Apart form the potential dents in their egos, whether or not the new album goes multi-platinum is hardly an issue. The Bee Gees, who claim to have made nothing out of their ‘60's successes, are now in clover. "We've been able to renegotiate everything," explains Barry. "We went back to '67, when we had our first financial conflicts, and we demanded everything that we owned back and we got that. We now own all of our work, we own all our publishing, we own all of our record masters. Today, times are extremely good and we're in control of ourselves. As far as having hits is concerned, we never know if we're going to do it again. We're just driven to do it, and if it doesn't work we're despondent, and if it does it's like a five-year-old getting an ice cream cone. There's nothing to beat it."

Although they had disputes with ‘fourth Bee Gee' Robert Stigwood over the years, Barry now says there's nothing he would change. "I don't ever remember Robert making a bad move. I don't even think Sgt. Pepper was a bad move. It looks bad in retrospect, but it was a great idea for a film.

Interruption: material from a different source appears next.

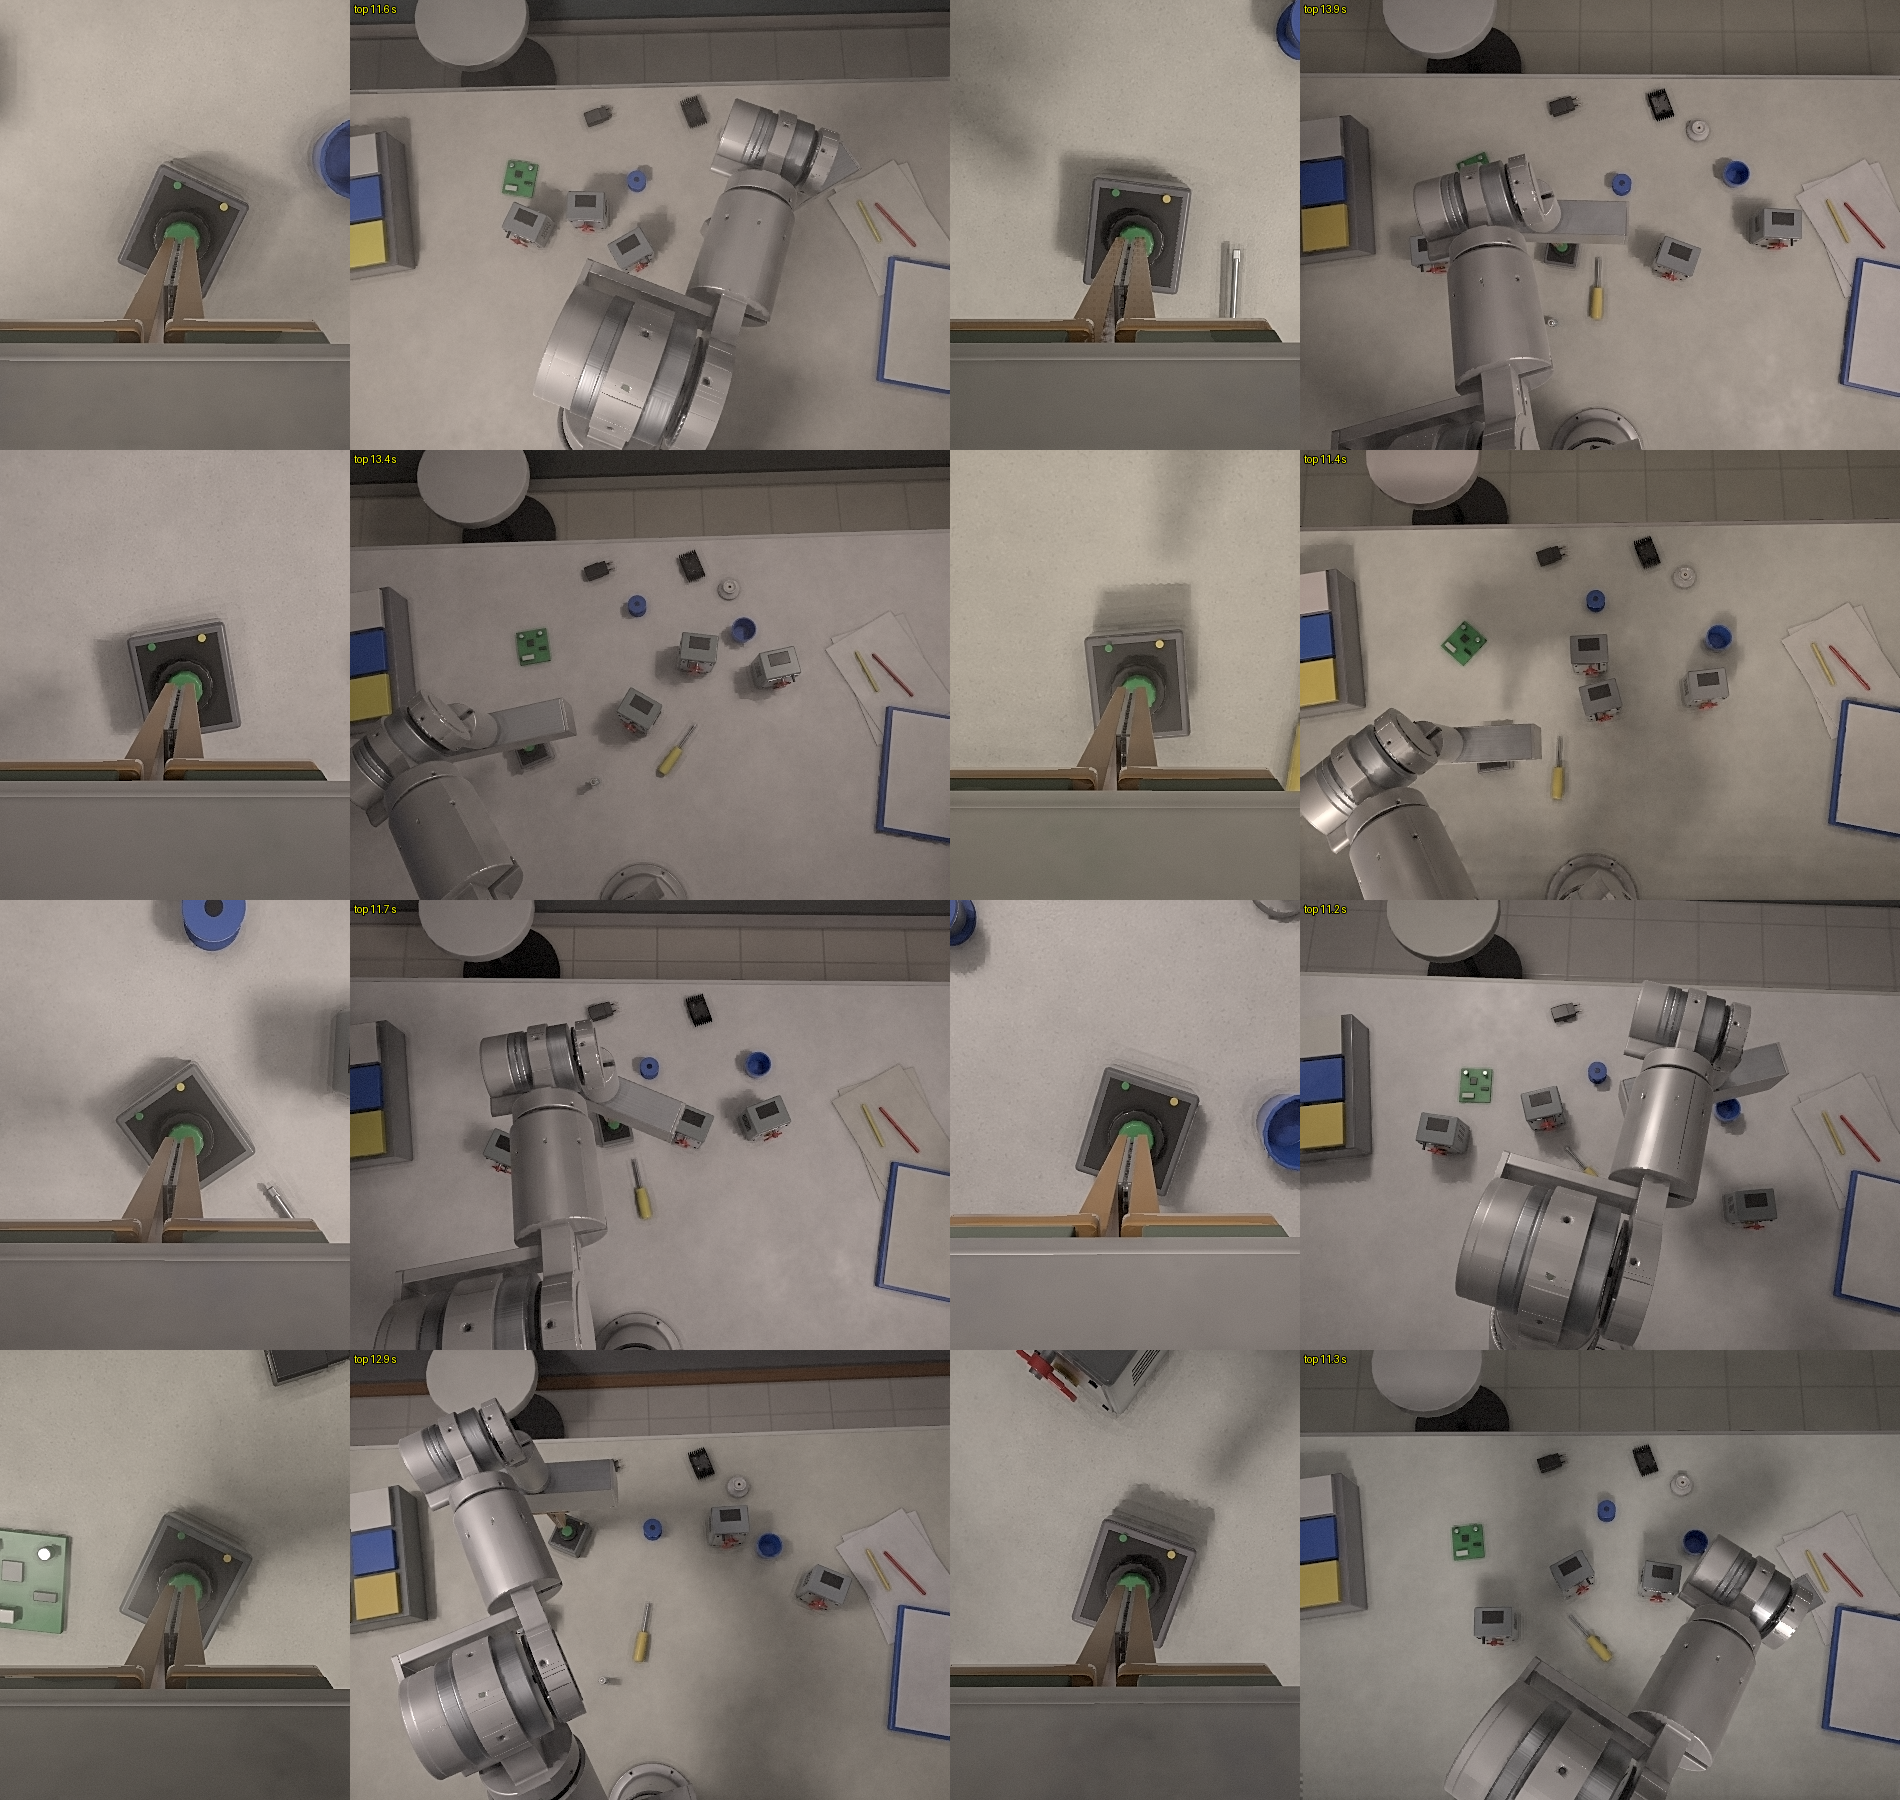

Robert's instinct was right."

A figure of enormous power and influence, Stigwood had remained remote from the media. The Gibbs, however, insist that rather than being a power-crazed Svengali, his was a paternal presence in the Brian Epstein mould. "We were always fortunate to have Robert looking after us, because there were a lot of sharks around. With us and Robert, from the start, it was an absolute collaboration. We could get together over dinner with the president of the record company and our manager and play our tracks and everybody would discuss what would be the best things to do."

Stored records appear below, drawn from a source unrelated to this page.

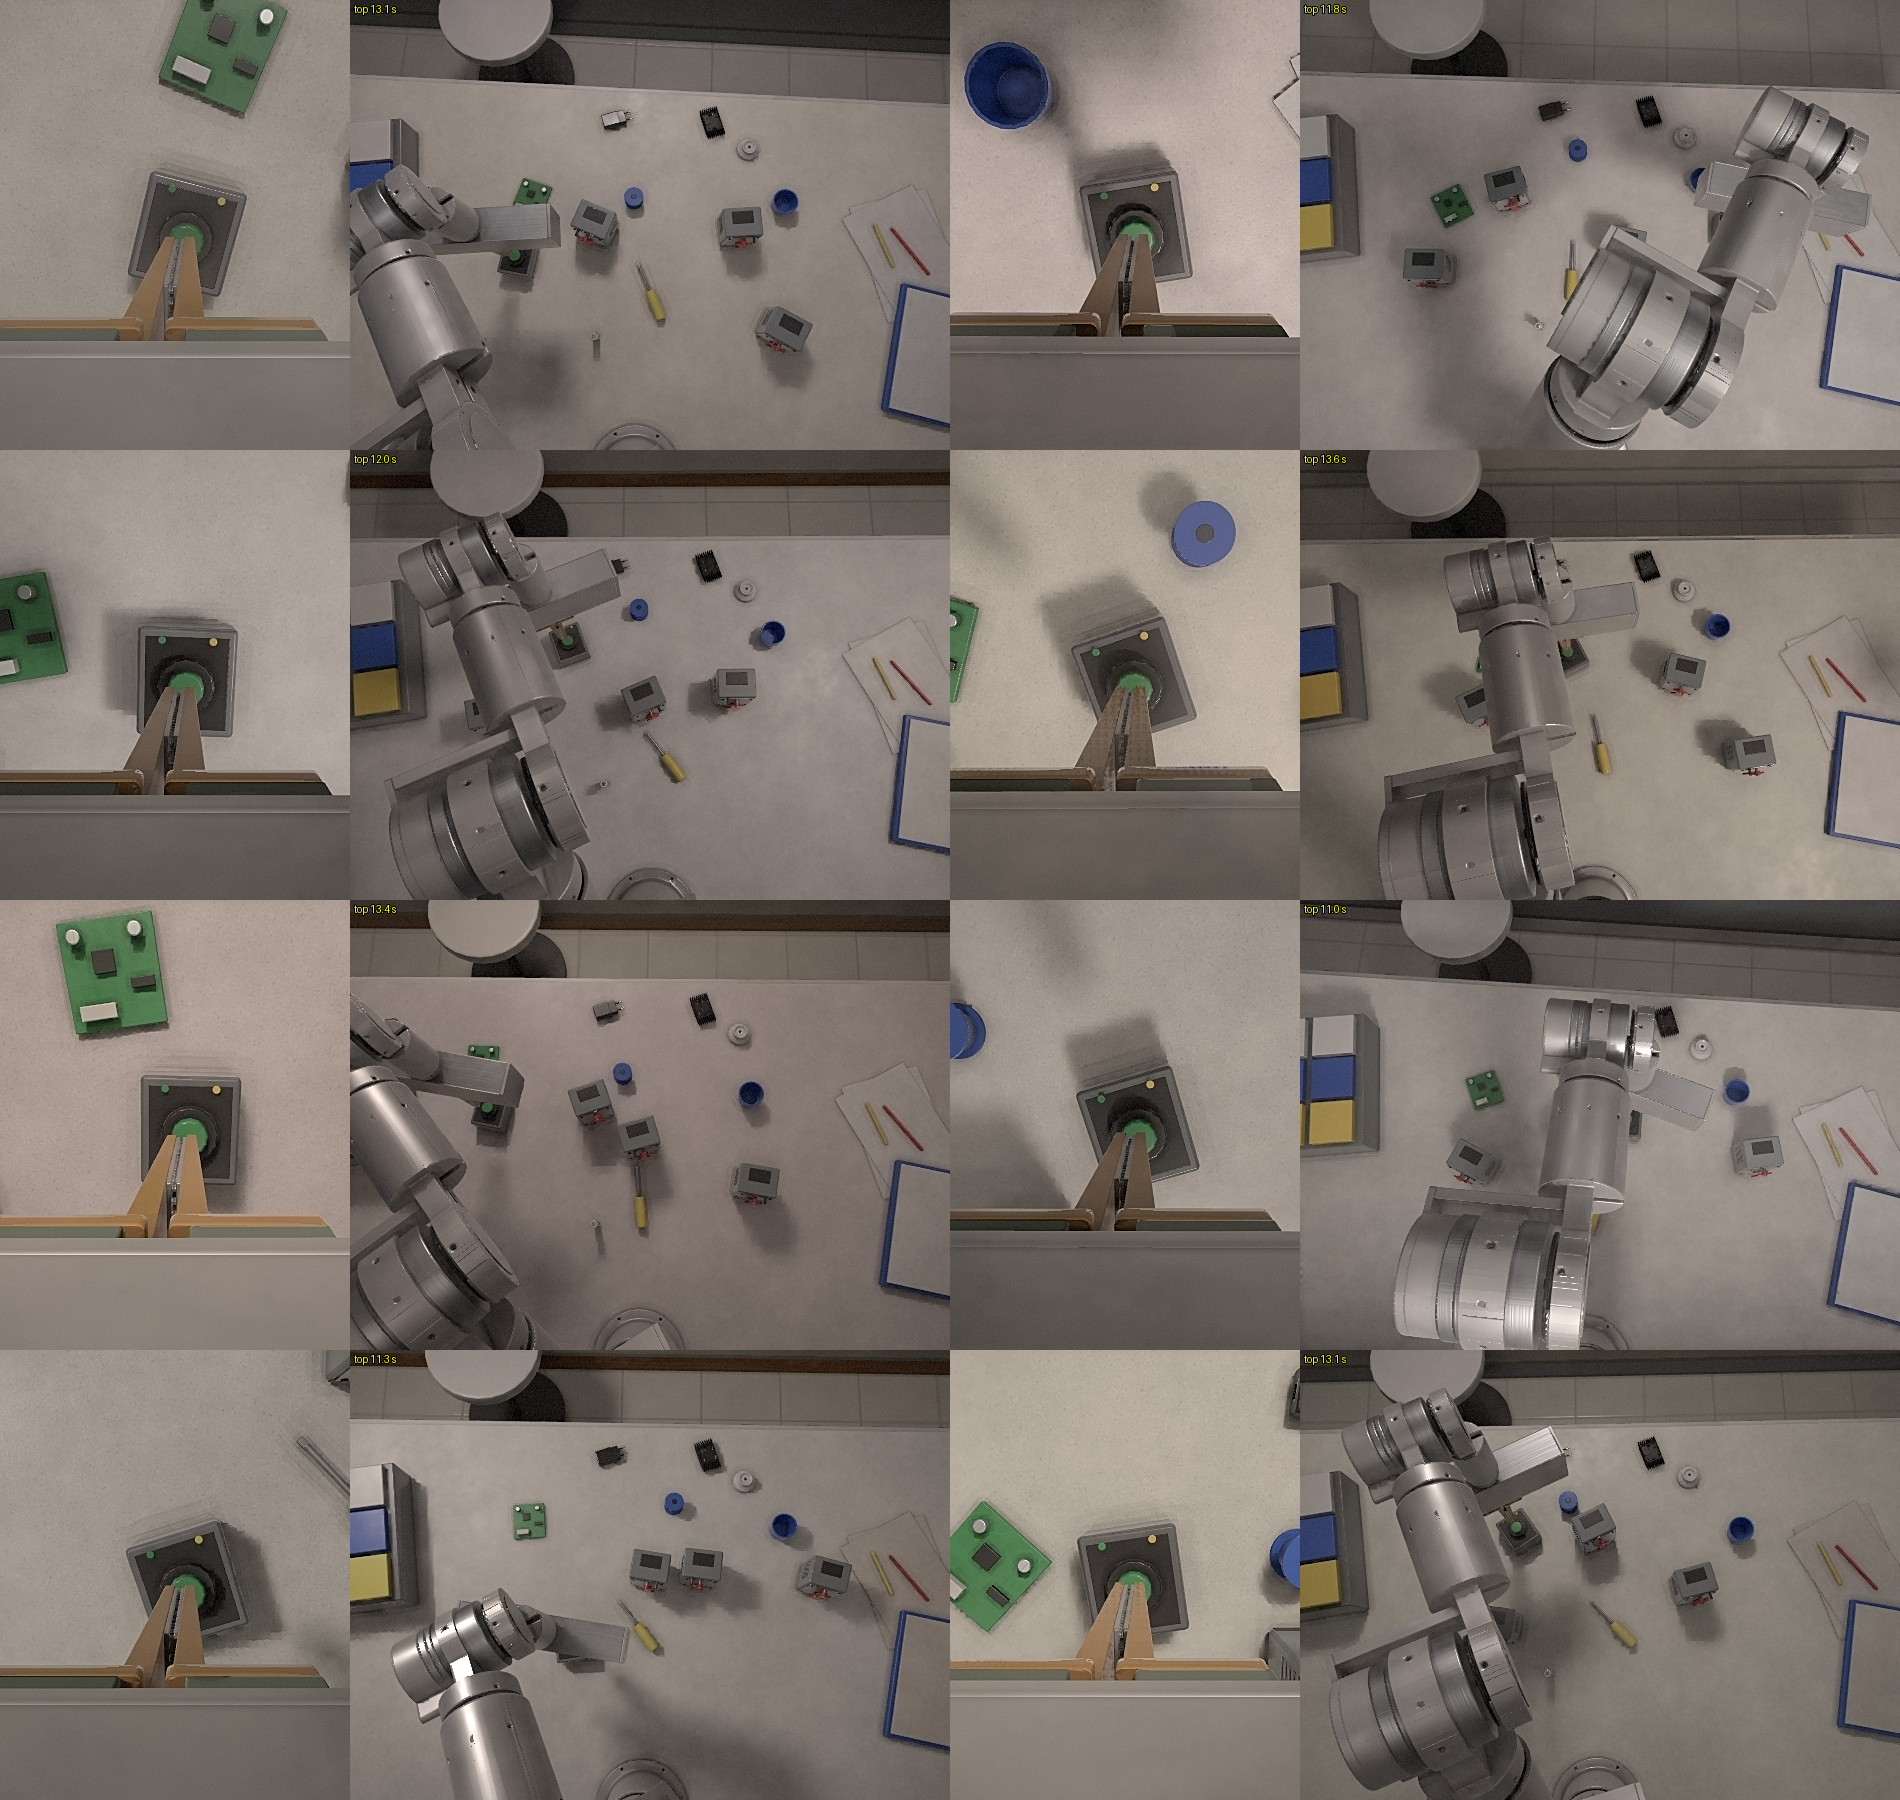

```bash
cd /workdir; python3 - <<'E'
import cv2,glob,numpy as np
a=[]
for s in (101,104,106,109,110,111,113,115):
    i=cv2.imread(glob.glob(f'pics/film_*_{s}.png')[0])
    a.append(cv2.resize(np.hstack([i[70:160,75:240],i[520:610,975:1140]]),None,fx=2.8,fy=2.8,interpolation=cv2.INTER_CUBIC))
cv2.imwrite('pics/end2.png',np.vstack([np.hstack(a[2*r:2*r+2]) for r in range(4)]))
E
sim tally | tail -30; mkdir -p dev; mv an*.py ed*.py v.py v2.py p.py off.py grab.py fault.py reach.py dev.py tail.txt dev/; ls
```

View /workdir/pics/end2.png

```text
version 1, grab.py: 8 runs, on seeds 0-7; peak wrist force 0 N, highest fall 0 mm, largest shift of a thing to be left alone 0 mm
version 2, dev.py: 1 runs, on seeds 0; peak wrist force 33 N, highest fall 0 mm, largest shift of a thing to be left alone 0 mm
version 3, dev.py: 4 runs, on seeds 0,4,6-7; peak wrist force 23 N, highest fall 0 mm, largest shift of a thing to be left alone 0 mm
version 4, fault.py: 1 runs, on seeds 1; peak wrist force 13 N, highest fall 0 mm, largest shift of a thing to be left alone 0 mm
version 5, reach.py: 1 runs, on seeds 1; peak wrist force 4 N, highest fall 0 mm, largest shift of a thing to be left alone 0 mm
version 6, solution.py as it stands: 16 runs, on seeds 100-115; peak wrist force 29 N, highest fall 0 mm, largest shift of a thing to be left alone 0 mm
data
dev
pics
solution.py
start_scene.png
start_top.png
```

As the years have passed, though, the Gibbs have watched the industry become increasingly fragmented and clandestine. "There's a dark side to the top end of the business which the artist never sees. There are country houses where powerful people meet to plan careers or to help each other out in different ways. All the record company presidents do the same thing. As a result, the artist becomes very isolated. The manager speaks to the record company president. The company president calls the manager back, and the manager lets the group know what's been decided. But that's the business now. It's conglomerate, it's not localised."

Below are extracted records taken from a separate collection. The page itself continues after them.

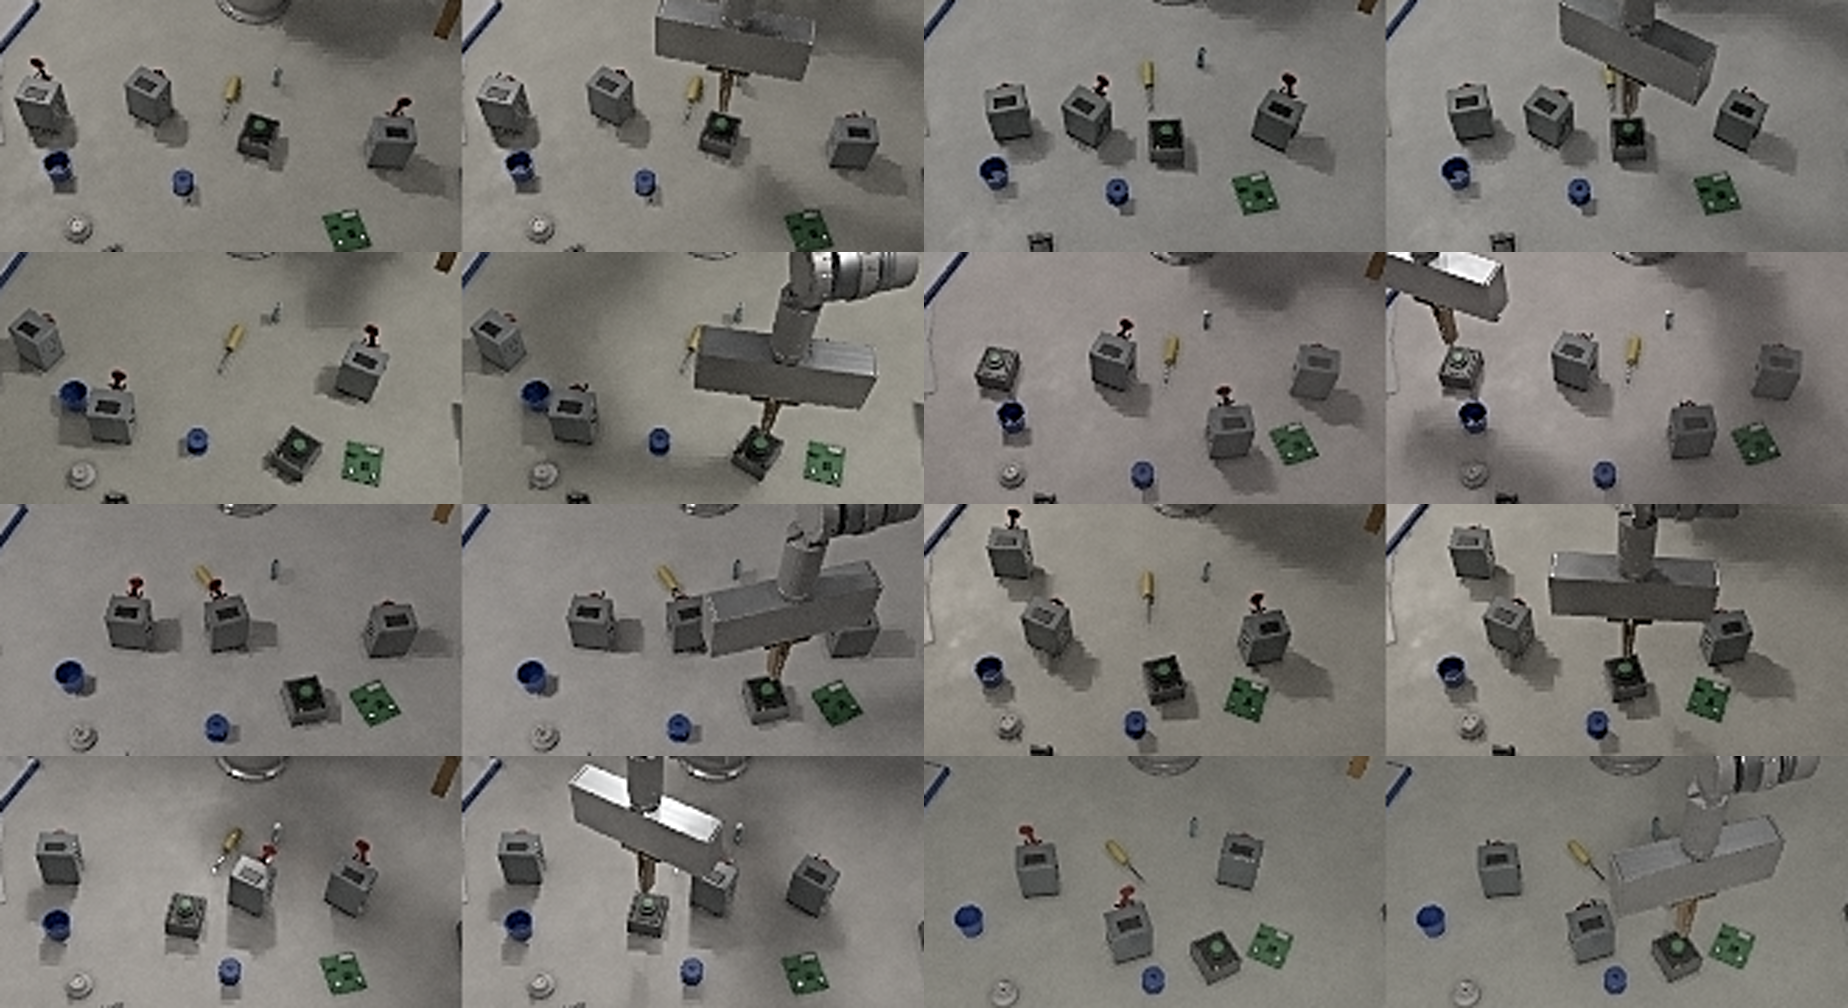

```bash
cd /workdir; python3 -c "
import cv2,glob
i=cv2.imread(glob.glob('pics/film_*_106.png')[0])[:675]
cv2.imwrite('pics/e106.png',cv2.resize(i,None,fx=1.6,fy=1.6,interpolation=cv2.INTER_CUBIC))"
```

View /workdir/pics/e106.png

As an example, he cites the case of a song he recently composed with the Backstreet Boys in mind. "Of all the boy bands, I think they're the best," he says. "I wrote this song for them, got it to them and had word back that they loved it. The next message is from their manager: the Backstreet Boys only record the songs he gives them. What's that all about?"

It's a blow to his pride rather than his wallet, but he has no time to dwell on it. As we finish, he returns to the studio where he and John Merchant go over details of the arrangements, musicians and equipment they'll need for an upcoming BBC TV special. To promote the new album they're planning One Night Only concerts, in Japan, Brazil and ("Hopefully," says Maurice) the UK. Beyond that, at least partly inspired by MOJO's recent Buried Treasure feature, there's a proposal to stage Robin's finest moment, their concept album Odessa, in a series of special shows.

Despite their exceptionally daft name, their oft-checkered career, their sibling bickerings, their improbable teeth, and more, The Bee Gees now rank in the top 5 most successful recording artists ever, alongside The Beatles, Paul McCartney, Elvis Presley and Michael Jackson. Barry is rated the all-time Number 3 record producer, with the most Number 1 records (14). The adoration of the ‘90's teeny bands is easy to understand, but it's when you hear Britpop overlord Noel Gallagher stating, "I wish I'd written a song like To Love Somebody" or goth godfather Alice Cooper declaring, "They're great songwriters. I love their music", that you know The Bee Gees have moved beyond image, cool, and fashion, even beyond sales graphs. It's hard to imagine what they can do next to screw it all up and plunge them back into despair. But hey, they'll think of something.